3. Anesthesia provision may increasingly move to the outpatient arena. As ASCs become more popular for elective and non-emergency surgeries, Dr. Cohen predicts anesthesia providers will increasingly move to ASCs. Traditionally, he says, anesthesiologists — like radiologists and pathologists — have been relatively attached to the hospital setting. "We may be moving away from hospitals more than into them," he says. "An awful lot of anesthesia and surgery is done at ASCs now, largely because patients like coming in, getting a procedure and leaving, and the complications that occur at hospitals are not as likely to happen at surgery centers."

He says anesthesia providers are also moving into office practices, where they work one-on-one with dentists, oral surgeons and others. According to Dr.
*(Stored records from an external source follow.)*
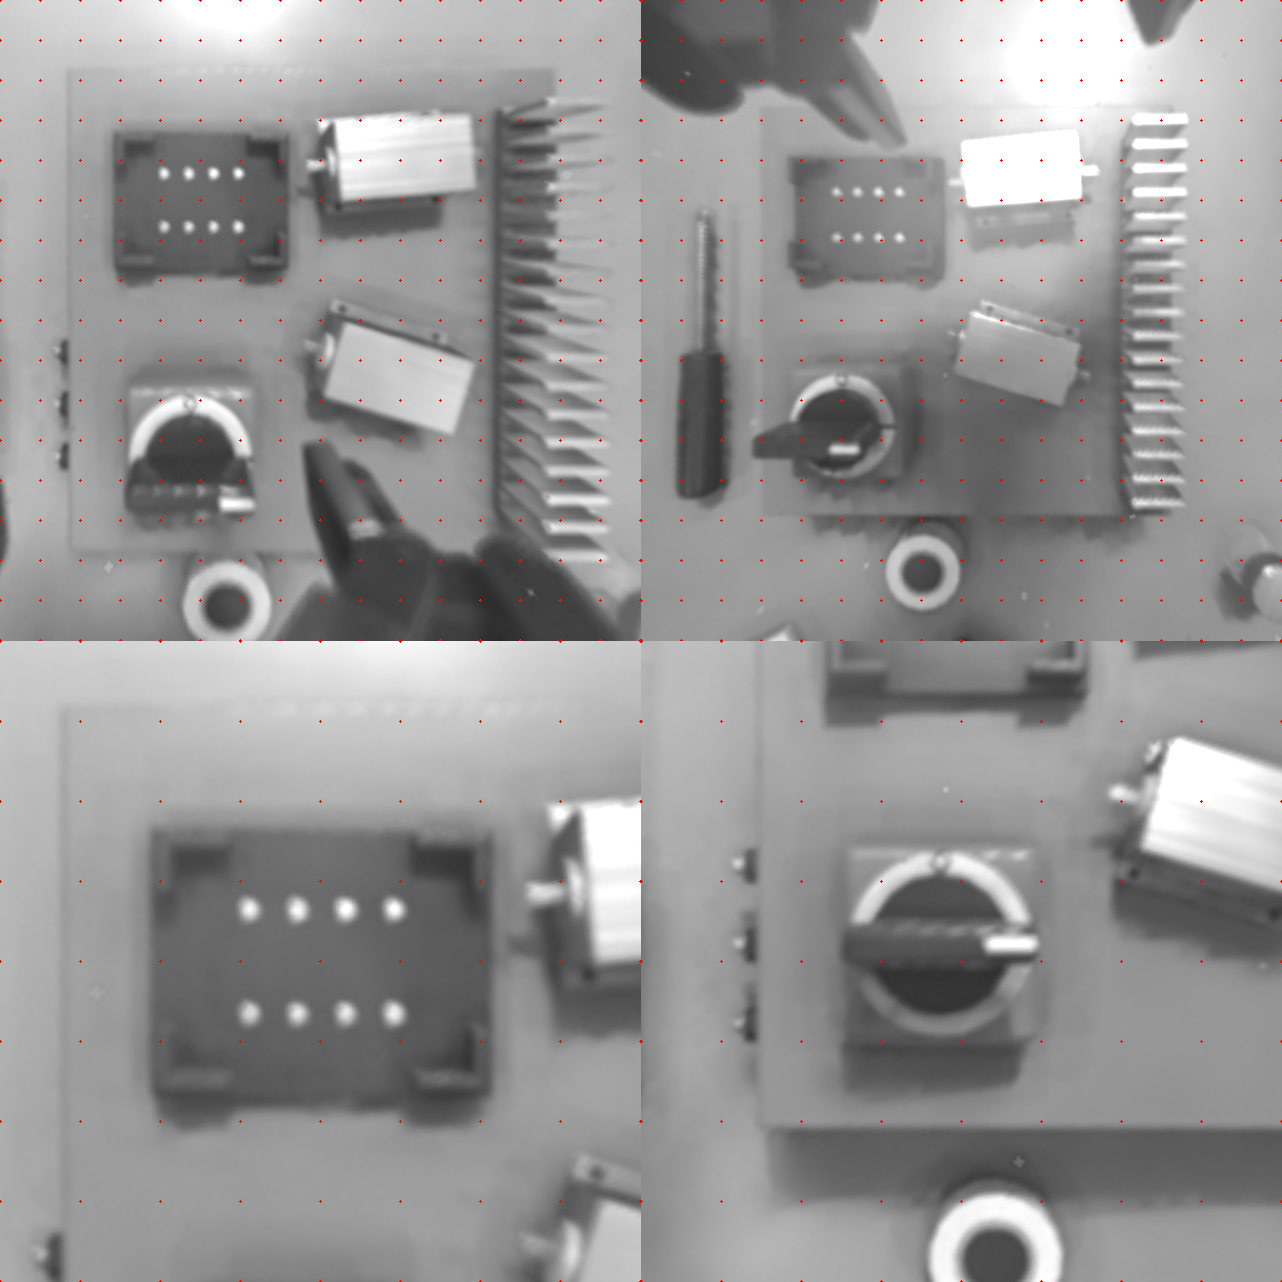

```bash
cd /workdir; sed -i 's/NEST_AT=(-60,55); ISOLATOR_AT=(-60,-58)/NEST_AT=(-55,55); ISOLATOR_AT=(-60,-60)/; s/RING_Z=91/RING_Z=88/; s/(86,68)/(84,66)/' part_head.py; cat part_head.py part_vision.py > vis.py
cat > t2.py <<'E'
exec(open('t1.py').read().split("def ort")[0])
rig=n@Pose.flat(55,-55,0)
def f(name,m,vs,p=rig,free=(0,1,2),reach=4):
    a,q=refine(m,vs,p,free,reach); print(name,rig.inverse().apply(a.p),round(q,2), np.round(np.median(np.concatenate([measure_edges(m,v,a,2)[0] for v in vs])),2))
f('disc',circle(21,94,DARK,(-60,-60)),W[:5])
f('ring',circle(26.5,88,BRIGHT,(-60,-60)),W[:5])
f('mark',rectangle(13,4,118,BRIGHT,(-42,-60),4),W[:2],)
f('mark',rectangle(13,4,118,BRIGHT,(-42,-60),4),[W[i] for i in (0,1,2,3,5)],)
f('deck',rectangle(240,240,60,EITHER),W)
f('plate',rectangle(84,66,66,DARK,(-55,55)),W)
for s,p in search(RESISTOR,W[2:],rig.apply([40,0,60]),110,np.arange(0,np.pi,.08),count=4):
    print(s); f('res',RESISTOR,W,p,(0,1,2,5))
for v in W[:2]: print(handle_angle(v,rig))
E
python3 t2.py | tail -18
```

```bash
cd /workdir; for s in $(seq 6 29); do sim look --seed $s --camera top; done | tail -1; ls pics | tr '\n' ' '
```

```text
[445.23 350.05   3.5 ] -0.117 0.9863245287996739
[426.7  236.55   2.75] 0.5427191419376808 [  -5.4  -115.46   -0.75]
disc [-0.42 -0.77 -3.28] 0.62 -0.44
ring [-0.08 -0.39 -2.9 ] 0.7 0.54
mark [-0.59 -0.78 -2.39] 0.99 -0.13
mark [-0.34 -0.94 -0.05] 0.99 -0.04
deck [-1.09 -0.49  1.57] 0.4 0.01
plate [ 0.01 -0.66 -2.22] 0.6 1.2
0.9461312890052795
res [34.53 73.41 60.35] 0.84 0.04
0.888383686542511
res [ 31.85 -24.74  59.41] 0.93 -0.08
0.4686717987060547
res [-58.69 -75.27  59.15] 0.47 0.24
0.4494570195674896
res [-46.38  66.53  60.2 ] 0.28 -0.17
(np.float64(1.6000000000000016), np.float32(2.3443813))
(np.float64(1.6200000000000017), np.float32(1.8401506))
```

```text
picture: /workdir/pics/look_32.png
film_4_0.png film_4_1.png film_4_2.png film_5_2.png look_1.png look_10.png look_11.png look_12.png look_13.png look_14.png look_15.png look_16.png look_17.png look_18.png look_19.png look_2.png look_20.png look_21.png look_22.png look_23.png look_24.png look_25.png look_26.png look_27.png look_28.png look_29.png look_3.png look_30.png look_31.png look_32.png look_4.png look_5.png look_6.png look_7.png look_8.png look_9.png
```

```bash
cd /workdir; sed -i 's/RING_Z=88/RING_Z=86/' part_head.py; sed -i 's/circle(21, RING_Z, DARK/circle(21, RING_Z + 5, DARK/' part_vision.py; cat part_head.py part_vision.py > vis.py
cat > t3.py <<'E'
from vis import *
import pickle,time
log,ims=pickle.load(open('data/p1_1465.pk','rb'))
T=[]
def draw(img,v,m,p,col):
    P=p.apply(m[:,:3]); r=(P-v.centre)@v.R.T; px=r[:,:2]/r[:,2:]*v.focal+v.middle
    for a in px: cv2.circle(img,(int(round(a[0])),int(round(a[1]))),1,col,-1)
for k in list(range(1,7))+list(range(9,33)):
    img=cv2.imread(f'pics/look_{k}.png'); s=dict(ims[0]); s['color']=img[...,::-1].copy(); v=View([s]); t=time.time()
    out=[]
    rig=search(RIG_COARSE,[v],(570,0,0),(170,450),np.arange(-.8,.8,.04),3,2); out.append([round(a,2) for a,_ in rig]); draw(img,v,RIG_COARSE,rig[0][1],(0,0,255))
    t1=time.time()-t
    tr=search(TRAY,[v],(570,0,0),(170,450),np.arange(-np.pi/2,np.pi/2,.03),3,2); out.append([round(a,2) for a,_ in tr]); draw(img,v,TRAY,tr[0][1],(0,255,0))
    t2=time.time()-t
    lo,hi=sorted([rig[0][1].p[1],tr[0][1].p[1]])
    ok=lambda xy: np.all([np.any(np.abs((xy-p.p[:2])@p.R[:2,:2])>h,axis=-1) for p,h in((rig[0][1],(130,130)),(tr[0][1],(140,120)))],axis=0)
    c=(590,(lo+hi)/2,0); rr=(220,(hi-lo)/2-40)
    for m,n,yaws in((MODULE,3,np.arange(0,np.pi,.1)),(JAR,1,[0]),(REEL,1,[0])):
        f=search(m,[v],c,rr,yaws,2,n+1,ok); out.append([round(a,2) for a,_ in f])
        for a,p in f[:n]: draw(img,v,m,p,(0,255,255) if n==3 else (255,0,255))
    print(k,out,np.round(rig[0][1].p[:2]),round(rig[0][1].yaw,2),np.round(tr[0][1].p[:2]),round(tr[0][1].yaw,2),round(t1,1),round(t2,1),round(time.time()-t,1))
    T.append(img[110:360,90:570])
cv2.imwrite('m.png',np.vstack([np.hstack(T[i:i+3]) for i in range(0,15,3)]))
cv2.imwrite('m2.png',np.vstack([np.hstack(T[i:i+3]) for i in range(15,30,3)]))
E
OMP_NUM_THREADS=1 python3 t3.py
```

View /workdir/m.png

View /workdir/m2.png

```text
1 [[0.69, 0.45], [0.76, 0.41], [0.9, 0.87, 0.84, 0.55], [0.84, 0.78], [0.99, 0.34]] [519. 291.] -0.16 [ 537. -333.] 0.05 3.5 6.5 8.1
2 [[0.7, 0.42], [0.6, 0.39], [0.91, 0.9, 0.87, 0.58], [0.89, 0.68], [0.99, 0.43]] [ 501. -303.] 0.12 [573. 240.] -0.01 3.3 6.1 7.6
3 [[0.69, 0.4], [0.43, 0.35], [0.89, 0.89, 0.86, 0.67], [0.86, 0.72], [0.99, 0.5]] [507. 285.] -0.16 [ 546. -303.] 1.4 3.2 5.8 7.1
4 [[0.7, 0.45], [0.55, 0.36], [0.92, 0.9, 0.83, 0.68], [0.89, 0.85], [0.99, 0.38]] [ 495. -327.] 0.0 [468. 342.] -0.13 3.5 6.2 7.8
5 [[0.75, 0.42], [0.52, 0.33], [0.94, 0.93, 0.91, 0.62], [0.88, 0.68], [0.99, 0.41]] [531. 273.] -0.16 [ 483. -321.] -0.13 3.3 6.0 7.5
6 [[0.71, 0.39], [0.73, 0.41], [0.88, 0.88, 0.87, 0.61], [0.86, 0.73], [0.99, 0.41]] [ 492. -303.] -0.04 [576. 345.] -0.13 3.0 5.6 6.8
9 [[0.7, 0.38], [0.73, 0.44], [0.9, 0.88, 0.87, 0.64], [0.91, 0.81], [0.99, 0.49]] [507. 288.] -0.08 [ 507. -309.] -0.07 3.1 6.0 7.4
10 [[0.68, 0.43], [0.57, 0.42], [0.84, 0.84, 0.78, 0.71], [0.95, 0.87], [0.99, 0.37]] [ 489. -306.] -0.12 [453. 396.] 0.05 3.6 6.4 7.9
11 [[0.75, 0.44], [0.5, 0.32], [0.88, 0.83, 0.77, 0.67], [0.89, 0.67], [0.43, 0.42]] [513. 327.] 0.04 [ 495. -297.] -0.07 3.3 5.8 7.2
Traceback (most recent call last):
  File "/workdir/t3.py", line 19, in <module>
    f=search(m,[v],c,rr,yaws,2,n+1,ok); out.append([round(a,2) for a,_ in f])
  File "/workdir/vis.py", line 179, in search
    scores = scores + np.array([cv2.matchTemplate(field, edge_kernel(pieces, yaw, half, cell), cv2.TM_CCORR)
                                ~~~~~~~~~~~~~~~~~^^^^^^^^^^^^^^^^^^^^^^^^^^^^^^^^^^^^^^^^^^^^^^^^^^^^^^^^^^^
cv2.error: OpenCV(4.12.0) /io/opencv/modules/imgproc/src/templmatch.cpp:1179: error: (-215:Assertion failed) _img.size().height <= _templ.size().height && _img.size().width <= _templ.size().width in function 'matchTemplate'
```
Cohen, the historical "tight bond" between anesthesiologists and hospitals may diminish over the next few years as the safe, cost-effective nature of outpatient surgery becomes more attractive.

4. Rural communities will struggle to attract anesthesia providers without serious legislative changes.
Rural areas across the country will struggle to attract primary care physicians and specialists in coming years as the number of insured patients increases.. "It's hard to attract both physicians and nurses to rural practices," Dr. Cohen says. "Both of them want to live in urban areas, and that's clearly the reason that rural practices have a problem recruiting." He adds that a loophole in the federal payment rule allows small hospitals to charge directly for full anesthesia costs if the care is delivered by a nurse, making nurse-administered anesthesia more cost-effective for those hospitals and disincenting physicians from moving to those areas. "[The loophole] results in unequal care, and it results in different levels of safety from rural to urban hospitals," Dr. Cohen says. He adds that data has shown this incentive for nurses, as well as state "opt-outs" of physician supervision of anesthesia, have not actually attracted nurses to rural areas — rather, numbers of rural providers have remained relatively static over recent years.

If the payment loophole and state opt-outs don't work to attract anesthesia providers to critically underserved areas, Dr. Cohen says the industry must find an alternative. He says two current ideas — increasing payment for all providers or financing medical education with the stipulation that the provider spends a few years practicing in a rural area — will likely not result in an increase of rural providers. Instead, hospitals must work to effectively transport patients to nearby urban centers, a task more difficult for states where large cities are few and far between. "Hospitals do a lot better when they do a high volume and do things they're very familiar with," he says. "One of the safety problems in a rural area is that if you don't do things very frequently, you tend not to be as good at them. We need to concentrate on not just providing care in rural areas, but getting patients from rural areas to [urban centers] when they're stabilized."